PS2-33 THE INFLUENCE OF CANCER ANXIETY ON EVALUATIONS OF GOOD AND POOR QUALITY SCREENING TESTS

Monday, October 24, 2016
Bayshore Ballroom ABC, Lobby Level (Westin Bayshore Vancouver)
Poster Board # PS2-33

Niraj Patel, Glenn Baker, KD Valentine, MS and Laura D. Scherer, PhD, University of Missouri, Columbia, MO
Purpose: Considerable research has shown that cancer anxiety is associated with more positive attitudes towards cancer screening tests. However, few studies have established a causal relationship between cancer anxiety and cancer screening acceptance by experimentally varying cancer anxiety. The purpose of this study was to determine whether exposure to anxiety-provoking skin cancer photos increases interest in a hypothetical screening test for skin cancer, and whether the effect of cancer anxiety is similar for screening tests described as being effective versus ineffective.
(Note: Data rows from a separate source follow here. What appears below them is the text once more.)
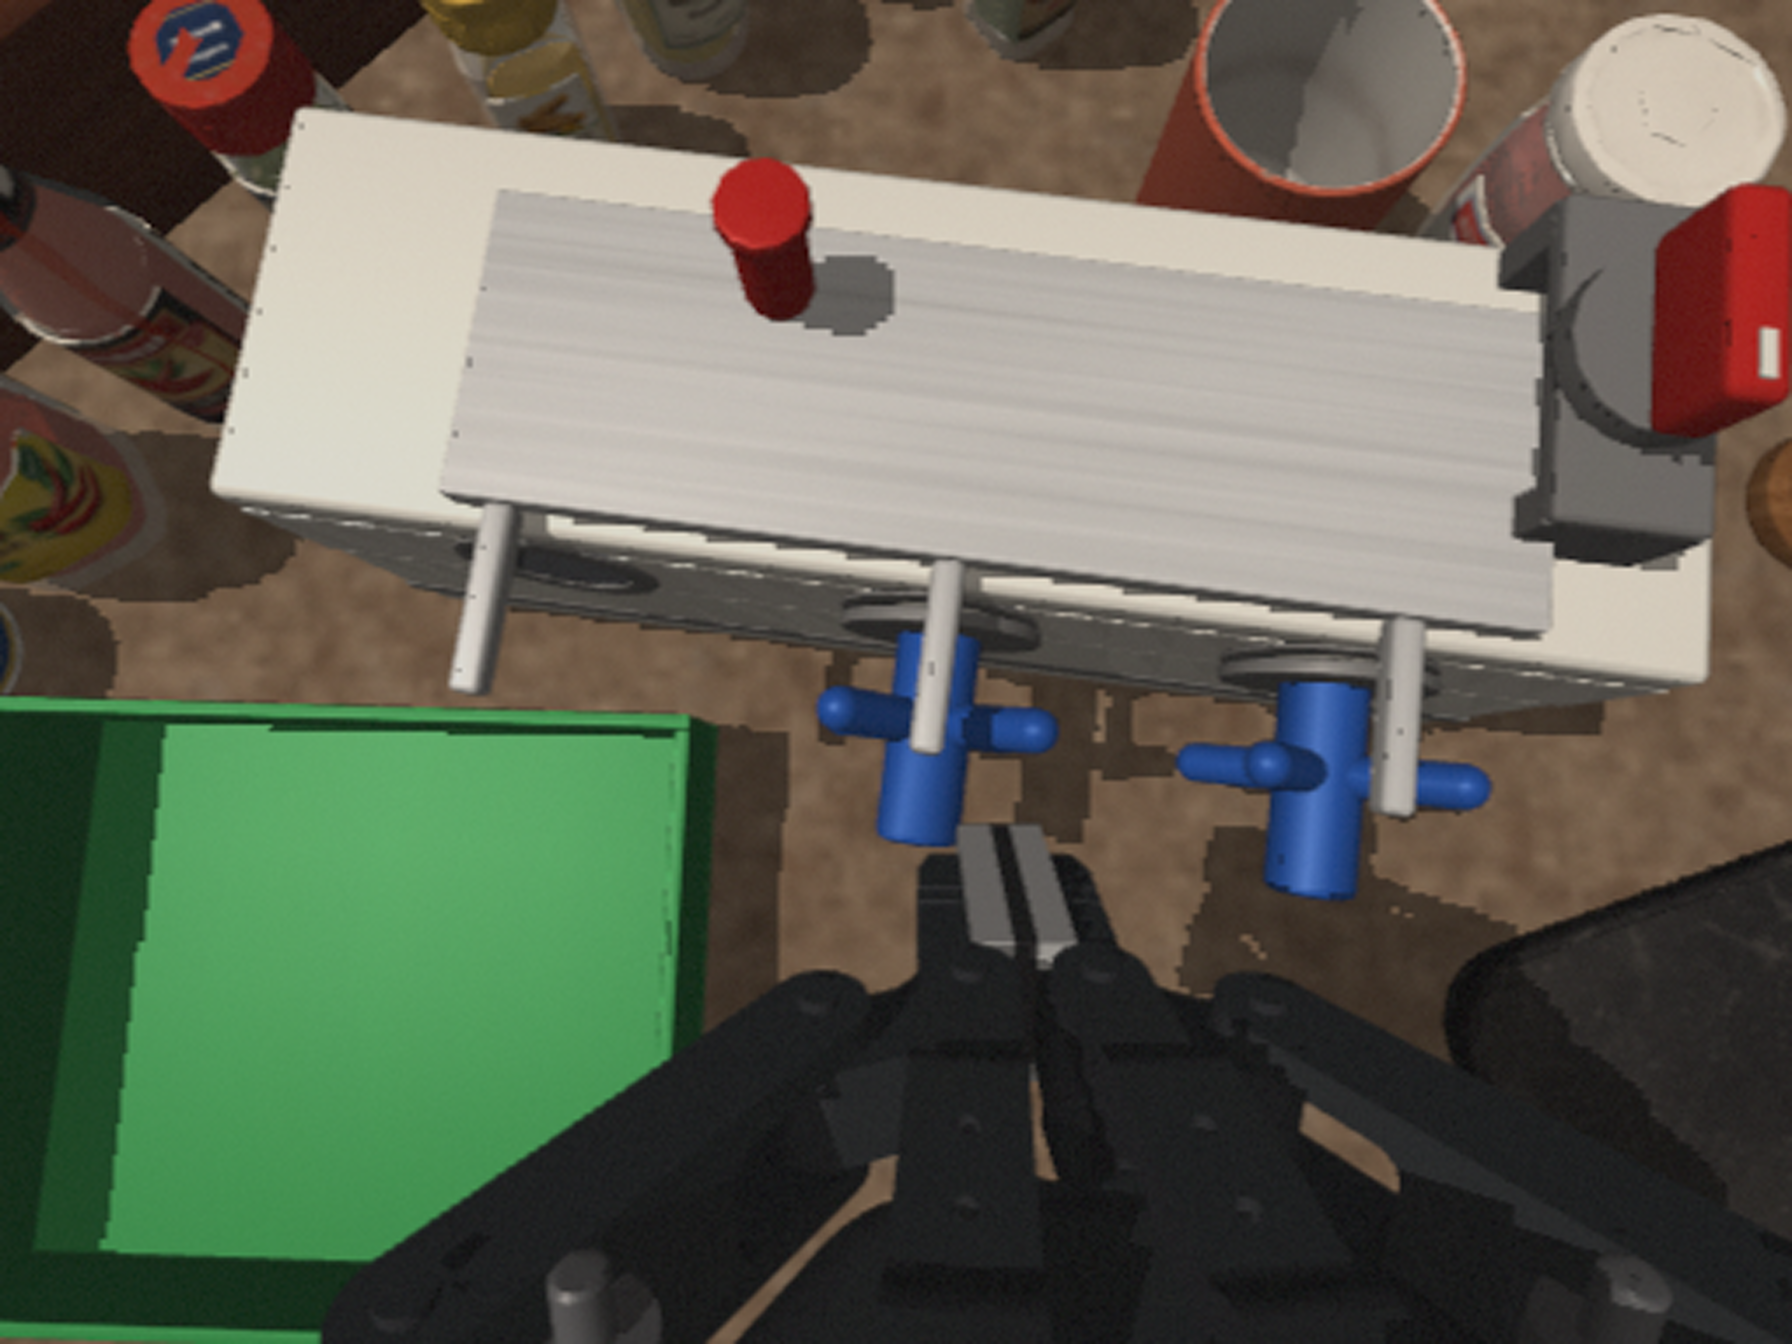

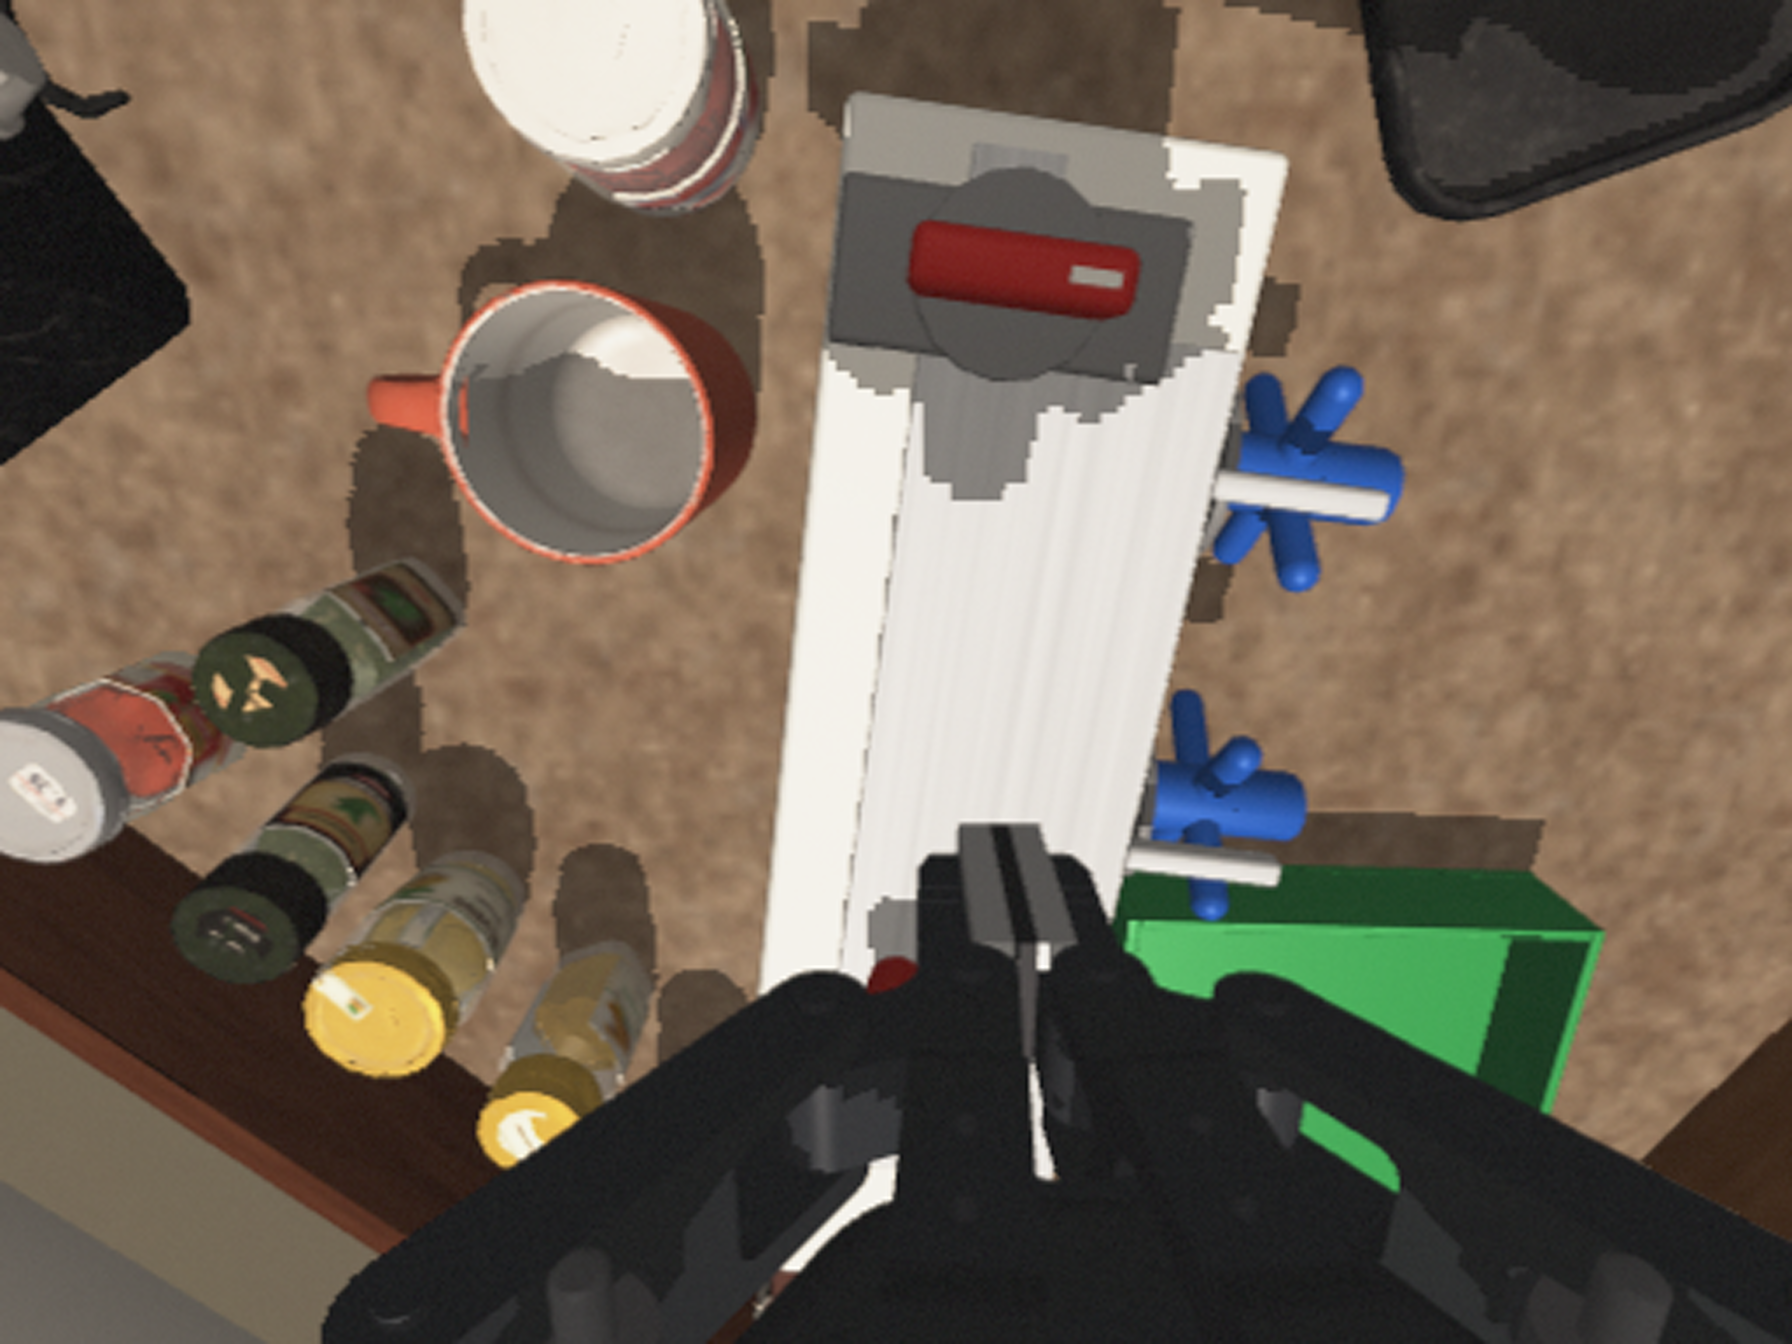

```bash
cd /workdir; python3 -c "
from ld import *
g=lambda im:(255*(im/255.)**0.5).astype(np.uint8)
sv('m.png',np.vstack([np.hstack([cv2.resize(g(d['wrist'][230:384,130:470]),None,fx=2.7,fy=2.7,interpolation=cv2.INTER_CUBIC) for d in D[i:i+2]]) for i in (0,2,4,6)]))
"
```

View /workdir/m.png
Method: 1,196 participants (mean age=35.62, SD=11.22, range=18-72, 83.7% white, 51.6% female) completed an online survey. Participants were randomly assigned to view either anxiety-provoking skin cancer photos or healthy skin photos, while they read about different types of skin cancer. Next, participants were randomly assigned to read information about a hypothetical skin-cancer screening test described as either ineffective (e.g., saved no lives and posed a chance of false positives), or effective (e.g., saved lives and posed a relatively low chance of false positives). Participants then rated the likelihood that they would get the screening test, their perceptions of test riskiness, and three cancer anxiety questions (alpha=.912) on 1-9 Likert scales.

Result: The graphic photos caused participants to report more cancer anxiety (M=6.19, SD=2.03) than the healthy photos (M=5.71, SD=2.20, p<.001), and anxiety was significantly associated with screening test acceptance (r=.215, p<.001). Participants were more likely to want the effective test than the ineffective test (F(1,1187)=77.54, p<.001), but the graphic photo conditions did not have a direct effect on test acceptance, p=.836. Instead, a 2-way interaction emerged between test effectiveness and photo conditions (F(1,1187)=5.39, p=.020), such that screening acceptance between the effective and the ineffective tests was more similar in the graphic photos conditions (Mdiff=.953, p<.001), than in the healthy photos conditions (Mdiff=1.635, p<.001). Perceived test riskiness showed similar results; the 2-way interaction between test effectiveness and photo conditions (F(1,1188)=6.397, p=.012) revealed that the graphic photos made participants rate the effective and ineffective tests as more similar in risk (Mdiff=.181, p=.360), than healthy photos (Mdiff=.888, p<.001). 

Conclusion: Experimentally varied cancer anxiety did not straightforwardly increase interest in screening. Instead, anxiety appeared to blunt the influence of the objective test information, such that higher anxiety caused the effective and ineffective tests to be judged more similarly.